Âmbar.
— Comendo de novo, menina? Vai explodir desse jeito!
A voz da minha mãe ecoa na cozinha, cortante, carregada de desprezo. Antes que eu possa reagir, ela arranca o prato com o pedaço de bolo da minha mão. Meu estômago dói de fome, mas sei que argumentar só vai piorar as coisas. É sempre assim, tenho que ouvir calada e acatar suas ordens ou será pior para mim.
— Olha o seu tamanho! — ela continua, o tom ácido. — Ninguém nunca vai te querer se continuar engordando. Você já não é tão bonita e, gorda, todos os homens só vão rir de você.

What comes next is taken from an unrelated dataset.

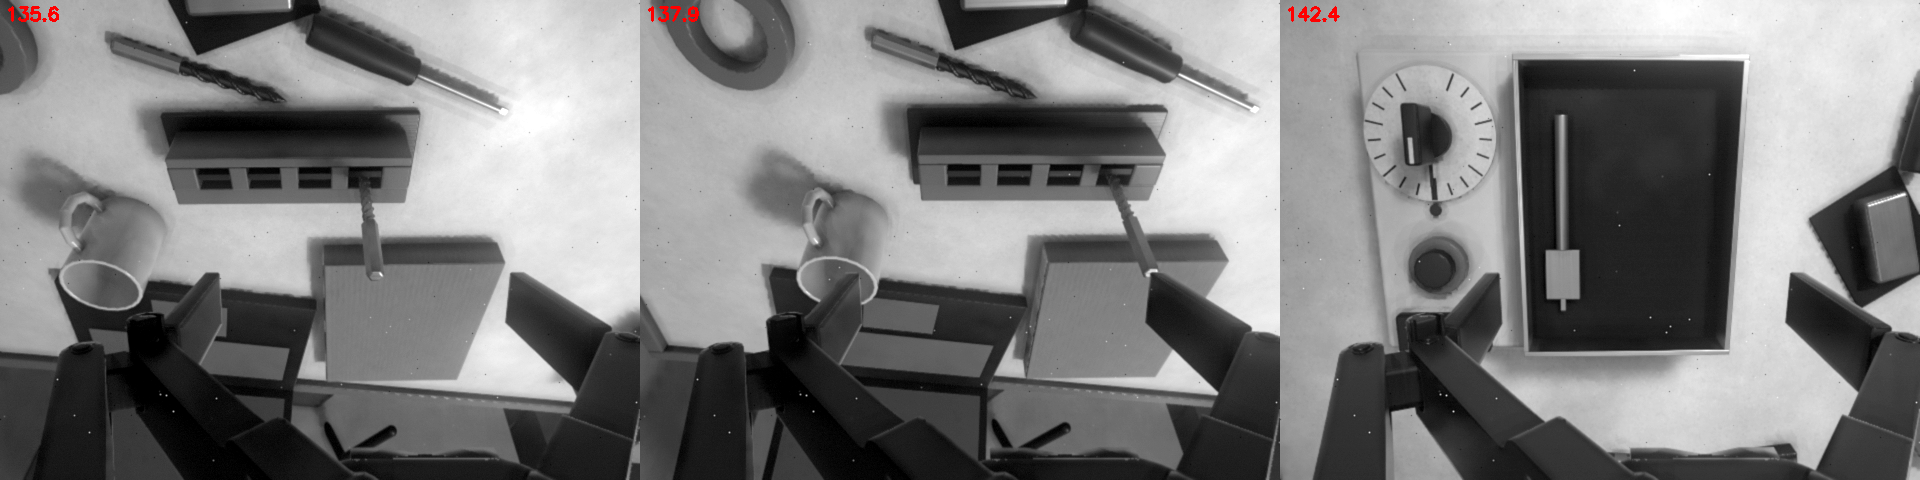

Cada palavra dela é uma facada. Tento me segurar, engolir o choro, mas sinto os olhos arderem. Não posso mostrar fraqueza. Não na frente dela. Mas são anos de humilhações, de desrespeitos, de palavras duras e que me ferem mais que facas afiadas.
— Mas, mãe, eu só peguei um pedaço de bolo... estou com fome — minha voz sai pequena, um fio que mal consigo ouvir. Deveria me manter calada, não retrucar suas ordens, mas estou com fome. Minha mente nem raciocina direito. Apenas um pouco de comida seria suficiente para acabar com essa dor no meu estômago.
— Se estava com fome, por que não comeu uma fruta? — ela rebate, como se fosse óbvio. — Você nunca segue a dieta, garota. Olha, como sua irmã é linda.
Olho para Aysha. Ela está sentada à mesa, comendo uma salada de frutas, como sempre, perfeita em sua pele impecável, cabelo brilhante e sorriso vitorioso. Ela nem precisa de dieta, mas faz questão de se exibir. Quando percebe que minha mãe está me comparando a ela, abre um sorriso satisfeito. Ela é um monstro e tudo isso é moldado por nossa mãe. Tudo que ela faz é por respaldo dela. Inferniza-me porque nossa mãe permite, aplaude suas atitudes.
— Ela gosta de ser uma baleia, mãe. Deixa essa Fiona comer até explodir.
O riso dela é cruel, cheio de desprezo, e minha mãe ri junto. Não é a primeira vez que ouço isso. E sei que não será a última.
— Você vai ficar sem comer até o jantar. Já passo vergonha demais quando saio com você. Não vou deixar que engorde ainda mais.
Meus olhos se enchem de lágrimas e minha barriga ronca pela falta de alimento. Com as dietas malucas que minha mãe me obriga a fazer, só havia comido ontem à tarde.
— Mas, mãe... — tento implorar, mas ela me corta.
— Sem "mas", Âmbar! Para o seu quarto. Não quero olhar para a sua cara até o jantar.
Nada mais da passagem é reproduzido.